For economists, it seems likely that the Federal Reserve pulled off what they call a “soft landing” – a rare feat where inflation goes down, but the unemployment rate remains relatively low. The opposite, a “hard landing” – which many economists had forecast – would have meant that unemployment would go up as inflation goes down, triggering a recession.

But for many Americans, this is anything but a soft landing.

Inflation coming down doesn’t mean prices have come down, which would be deflation, something economic theory says would actually be a bad sign for the economy. So prices have and will remain elevated. Food prices, for example, went up 25% between 2019 and 2023, according to the US Department of Agriculture.

The impact of higher interest rates has also taken time to ripple through the economy, so in addition to inflation, Americans are also still getting hit with high interest rates. As prices increased, so did the cost of buying a home, getting a loan for a car and the rates on credit card bills.

What economists call a soft landing “is diametrically opposed to ordinary Americans, who see themselves in the middle of turbulence”, said John Gerzema, CEO of Harris Poll.

While economists – and the Biden administration – celebrate low unemployment, it’s harder for everyday Americans to appreciate the good news even if they still have their jobs.

“Unemployment is highly personal when it happens to you,” Gerzema said. But for most people, unemployment is not a big factor in their lives. “But inflation is personal and persistent.
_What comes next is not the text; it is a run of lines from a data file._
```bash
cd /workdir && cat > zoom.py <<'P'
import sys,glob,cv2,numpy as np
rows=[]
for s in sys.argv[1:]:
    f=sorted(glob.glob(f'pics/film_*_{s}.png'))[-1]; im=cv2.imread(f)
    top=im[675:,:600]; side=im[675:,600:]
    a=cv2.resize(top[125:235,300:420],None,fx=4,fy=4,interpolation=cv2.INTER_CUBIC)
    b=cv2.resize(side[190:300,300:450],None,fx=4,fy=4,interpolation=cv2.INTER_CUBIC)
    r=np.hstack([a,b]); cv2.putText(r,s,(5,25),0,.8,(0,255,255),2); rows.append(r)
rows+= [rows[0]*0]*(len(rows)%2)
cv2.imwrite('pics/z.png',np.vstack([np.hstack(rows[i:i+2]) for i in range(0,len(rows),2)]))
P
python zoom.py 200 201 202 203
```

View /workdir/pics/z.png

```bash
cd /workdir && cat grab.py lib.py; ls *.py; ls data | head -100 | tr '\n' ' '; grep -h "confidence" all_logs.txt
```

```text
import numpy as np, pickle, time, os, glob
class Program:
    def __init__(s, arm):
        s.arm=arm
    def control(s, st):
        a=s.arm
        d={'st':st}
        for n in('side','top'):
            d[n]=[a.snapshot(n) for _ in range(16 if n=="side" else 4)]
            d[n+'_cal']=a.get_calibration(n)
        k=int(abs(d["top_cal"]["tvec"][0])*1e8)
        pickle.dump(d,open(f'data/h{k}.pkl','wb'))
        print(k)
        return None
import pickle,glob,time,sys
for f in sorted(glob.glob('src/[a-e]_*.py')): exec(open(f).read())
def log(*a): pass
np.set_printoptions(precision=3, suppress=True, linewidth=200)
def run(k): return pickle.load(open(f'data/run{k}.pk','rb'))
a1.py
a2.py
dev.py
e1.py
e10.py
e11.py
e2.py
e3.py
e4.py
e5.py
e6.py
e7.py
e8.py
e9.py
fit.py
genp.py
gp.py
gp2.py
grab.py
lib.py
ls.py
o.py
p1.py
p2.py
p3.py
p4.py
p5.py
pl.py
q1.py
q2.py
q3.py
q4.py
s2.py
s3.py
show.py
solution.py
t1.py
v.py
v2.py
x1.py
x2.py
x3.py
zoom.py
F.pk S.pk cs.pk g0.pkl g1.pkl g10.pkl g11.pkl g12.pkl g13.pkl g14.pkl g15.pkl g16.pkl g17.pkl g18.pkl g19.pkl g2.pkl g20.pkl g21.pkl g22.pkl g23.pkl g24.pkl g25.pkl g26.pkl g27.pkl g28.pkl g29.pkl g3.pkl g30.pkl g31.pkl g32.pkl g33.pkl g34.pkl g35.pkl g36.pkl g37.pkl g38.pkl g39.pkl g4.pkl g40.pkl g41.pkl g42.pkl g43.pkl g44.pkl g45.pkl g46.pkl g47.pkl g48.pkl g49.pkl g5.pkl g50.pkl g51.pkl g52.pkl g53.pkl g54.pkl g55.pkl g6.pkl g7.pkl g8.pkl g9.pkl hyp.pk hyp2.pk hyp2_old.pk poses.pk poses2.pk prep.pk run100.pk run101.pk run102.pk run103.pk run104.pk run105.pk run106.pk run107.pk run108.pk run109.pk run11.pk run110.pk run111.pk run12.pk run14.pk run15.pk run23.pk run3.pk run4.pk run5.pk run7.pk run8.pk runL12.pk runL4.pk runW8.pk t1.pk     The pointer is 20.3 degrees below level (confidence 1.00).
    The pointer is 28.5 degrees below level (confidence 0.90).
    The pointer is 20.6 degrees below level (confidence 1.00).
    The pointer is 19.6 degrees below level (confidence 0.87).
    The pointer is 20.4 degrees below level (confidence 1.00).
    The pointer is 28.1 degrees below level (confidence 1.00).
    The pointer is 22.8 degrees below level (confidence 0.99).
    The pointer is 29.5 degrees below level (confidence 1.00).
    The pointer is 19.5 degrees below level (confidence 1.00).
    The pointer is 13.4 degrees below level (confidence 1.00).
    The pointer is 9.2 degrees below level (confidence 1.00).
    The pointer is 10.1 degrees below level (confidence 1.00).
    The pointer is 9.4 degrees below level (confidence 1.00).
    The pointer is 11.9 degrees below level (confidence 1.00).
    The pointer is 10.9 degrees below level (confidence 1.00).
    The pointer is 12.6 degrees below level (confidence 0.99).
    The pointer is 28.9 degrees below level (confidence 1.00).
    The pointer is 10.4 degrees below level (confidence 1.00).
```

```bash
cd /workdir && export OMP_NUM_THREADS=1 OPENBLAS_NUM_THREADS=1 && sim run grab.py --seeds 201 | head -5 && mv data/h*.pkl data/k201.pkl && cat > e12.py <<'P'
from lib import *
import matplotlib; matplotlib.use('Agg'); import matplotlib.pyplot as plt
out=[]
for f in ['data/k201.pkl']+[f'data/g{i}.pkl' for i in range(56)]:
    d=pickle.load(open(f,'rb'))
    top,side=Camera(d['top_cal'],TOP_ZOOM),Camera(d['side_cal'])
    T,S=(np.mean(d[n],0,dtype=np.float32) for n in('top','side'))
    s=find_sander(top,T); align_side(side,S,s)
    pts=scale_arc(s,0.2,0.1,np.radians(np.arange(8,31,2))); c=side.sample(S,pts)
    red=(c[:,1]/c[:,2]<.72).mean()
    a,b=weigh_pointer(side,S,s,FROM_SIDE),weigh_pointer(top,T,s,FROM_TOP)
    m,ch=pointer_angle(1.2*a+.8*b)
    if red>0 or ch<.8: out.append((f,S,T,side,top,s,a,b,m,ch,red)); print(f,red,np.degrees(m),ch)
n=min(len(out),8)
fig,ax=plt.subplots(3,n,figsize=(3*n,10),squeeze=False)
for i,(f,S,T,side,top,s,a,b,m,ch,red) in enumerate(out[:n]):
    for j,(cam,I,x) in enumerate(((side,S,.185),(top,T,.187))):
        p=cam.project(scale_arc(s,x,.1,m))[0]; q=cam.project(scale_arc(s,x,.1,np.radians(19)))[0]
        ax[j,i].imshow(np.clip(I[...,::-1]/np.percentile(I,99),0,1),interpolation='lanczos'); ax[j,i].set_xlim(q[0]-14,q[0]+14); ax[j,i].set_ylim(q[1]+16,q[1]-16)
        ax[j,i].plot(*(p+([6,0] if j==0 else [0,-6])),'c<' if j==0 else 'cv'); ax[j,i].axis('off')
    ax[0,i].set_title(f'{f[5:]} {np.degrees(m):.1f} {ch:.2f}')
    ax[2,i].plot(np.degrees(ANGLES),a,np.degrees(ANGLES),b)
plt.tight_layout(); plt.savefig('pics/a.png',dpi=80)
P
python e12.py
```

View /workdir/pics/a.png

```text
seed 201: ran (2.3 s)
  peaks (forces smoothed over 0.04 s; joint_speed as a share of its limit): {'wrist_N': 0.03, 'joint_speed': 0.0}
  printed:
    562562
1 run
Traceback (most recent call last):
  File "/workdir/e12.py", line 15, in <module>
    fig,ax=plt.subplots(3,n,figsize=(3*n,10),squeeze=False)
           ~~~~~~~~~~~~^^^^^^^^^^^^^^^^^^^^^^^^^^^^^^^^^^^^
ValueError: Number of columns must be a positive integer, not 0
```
Every week it’s changing your benchmark.”

MaryKate, 25, who requested she be identified by only her first name for fear of professional repercussions, said that she is still living at home with her parents because rent has been too expensive. When she graduated from college in 2021, it took her a year to find a full-time job with benefits, and saving up to move out has been hard. She recently got financing for a new car, which she uses to commute to work.

“I didn’t intend to be at home for this long,” MaryKate said. “It’s hindering my personal growth.”

MaryKate said she thinks about how her parents were able to move up from the lower middle class to a middle class during their life, and doesn’t feel like the mobility they experienced is possible for her.

“At least in my family, that was kind of always the thought, that the next generation does better than the previous one,” she said. “I don’t know if that’s necessarily going to be the case for me.”

It’s a sentiment that many Americans share. In the September Harris/Guardian poll, 42% of Americans said they are not financially better off today than their parents were at their age.

The one thing that Donald Trump and Kamala Harris seem to agree on is that inflation has hurt Americans, and they are acting accordingly. It’s why Trump proposed ending taxes on tips at a rally in Las Vegas and Harris has shifted her emphasis away from Bidenomics – investing in infrastructure, boosting the US chip industry – to putting housing costs and crackdowns on price gouging at the center of her economic proposals.

Gerzema says these kinds of policies are “personally relevant appeals” that focus on the granular “pixels” of the economy, not the overall picture. Purchasing power, personal sentiment on job security, student loans, the price of gas – are all pixels that make up the picture of a person’s individual economy.

“I think the pixels just become so incredibly important because when you look at those, you really start to understand a different picture,” Gerzema said.

Both presidential candidates seem to understand that much of the election hinges on these emotions. This week, voters will choose who they think has understood them best.